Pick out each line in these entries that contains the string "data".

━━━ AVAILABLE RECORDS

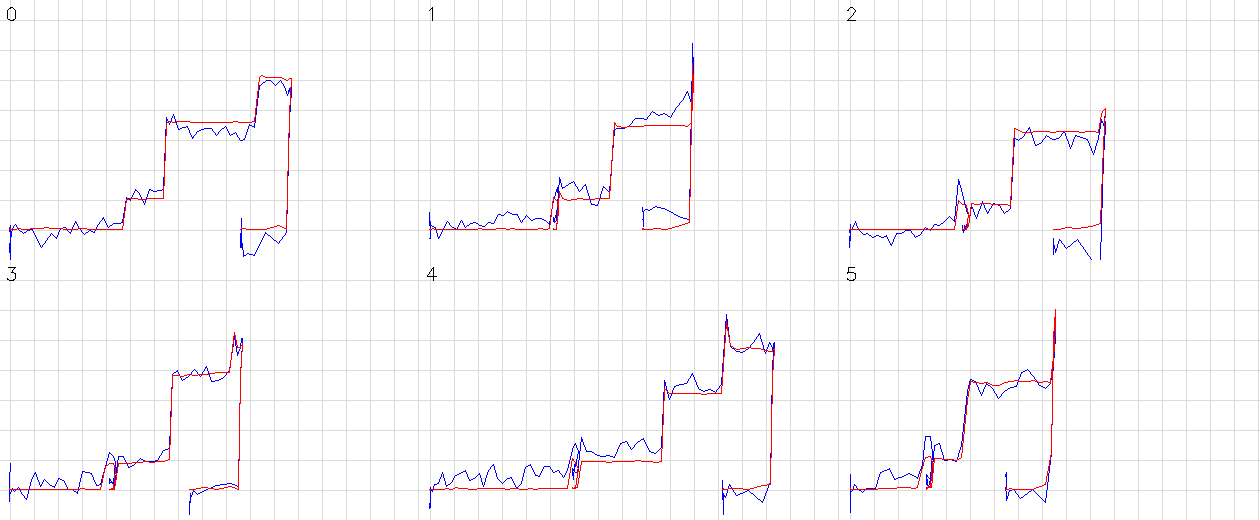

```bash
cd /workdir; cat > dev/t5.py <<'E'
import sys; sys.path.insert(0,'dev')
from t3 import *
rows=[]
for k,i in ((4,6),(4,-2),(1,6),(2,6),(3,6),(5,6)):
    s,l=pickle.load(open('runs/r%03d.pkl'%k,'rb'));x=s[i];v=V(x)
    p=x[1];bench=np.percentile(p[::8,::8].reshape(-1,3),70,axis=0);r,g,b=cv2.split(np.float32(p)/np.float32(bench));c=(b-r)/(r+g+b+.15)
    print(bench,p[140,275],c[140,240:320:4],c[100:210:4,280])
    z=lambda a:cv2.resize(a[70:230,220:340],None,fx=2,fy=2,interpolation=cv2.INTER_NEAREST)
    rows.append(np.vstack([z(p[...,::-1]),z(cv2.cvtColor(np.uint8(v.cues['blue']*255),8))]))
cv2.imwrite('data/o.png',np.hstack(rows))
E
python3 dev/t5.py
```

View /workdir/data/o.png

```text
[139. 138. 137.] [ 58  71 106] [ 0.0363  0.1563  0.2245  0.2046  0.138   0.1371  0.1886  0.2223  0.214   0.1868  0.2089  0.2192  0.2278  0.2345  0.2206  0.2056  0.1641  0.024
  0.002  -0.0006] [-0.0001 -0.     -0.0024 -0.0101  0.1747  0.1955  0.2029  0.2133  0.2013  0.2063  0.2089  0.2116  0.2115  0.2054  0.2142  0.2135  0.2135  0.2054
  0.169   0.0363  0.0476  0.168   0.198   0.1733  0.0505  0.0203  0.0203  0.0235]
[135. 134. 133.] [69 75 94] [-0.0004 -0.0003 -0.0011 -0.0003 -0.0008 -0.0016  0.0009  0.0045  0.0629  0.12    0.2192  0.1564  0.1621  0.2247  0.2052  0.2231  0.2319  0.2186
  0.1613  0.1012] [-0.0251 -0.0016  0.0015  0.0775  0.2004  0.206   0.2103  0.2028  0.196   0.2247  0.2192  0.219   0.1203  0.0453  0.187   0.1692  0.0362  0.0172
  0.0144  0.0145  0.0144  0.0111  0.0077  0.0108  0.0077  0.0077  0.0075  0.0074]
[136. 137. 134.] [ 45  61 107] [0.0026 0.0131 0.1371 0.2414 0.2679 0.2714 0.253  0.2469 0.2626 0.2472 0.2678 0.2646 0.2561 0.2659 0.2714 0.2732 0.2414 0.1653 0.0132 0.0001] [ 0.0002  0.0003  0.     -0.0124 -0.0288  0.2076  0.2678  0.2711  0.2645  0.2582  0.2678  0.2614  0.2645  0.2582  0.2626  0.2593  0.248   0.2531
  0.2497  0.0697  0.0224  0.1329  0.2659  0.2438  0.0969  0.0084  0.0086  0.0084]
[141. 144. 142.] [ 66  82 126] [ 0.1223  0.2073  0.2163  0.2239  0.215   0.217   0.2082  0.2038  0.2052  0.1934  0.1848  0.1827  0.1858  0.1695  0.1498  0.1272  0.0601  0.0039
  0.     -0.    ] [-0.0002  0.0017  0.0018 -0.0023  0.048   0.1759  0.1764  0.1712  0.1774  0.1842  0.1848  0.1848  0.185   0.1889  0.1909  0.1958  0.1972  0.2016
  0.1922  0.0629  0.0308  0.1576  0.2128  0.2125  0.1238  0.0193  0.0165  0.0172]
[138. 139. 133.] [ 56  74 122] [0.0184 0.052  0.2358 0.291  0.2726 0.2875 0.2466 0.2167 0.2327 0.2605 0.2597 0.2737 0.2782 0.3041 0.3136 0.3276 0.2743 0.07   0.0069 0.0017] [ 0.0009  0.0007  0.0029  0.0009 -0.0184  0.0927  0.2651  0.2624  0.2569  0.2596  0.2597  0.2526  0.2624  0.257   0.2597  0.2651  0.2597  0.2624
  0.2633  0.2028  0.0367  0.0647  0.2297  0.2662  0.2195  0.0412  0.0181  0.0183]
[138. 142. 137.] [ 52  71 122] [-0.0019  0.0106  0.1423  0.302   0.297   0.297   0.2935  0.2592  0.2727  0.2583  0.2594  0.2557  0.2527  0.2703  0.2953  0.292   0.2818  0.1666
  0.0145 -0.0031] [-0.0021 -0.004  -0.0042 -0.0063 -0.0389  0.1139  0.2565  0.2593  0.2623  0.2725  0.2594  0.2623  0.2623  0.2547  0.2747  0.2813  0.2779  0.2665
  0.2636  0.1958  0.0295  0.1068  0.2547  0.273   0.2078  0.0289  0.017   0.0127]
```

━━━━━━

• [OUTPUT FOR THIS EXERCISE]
cv2.imwrite('data/o.png',np.hstack(rows))
View /workdir/data/o.png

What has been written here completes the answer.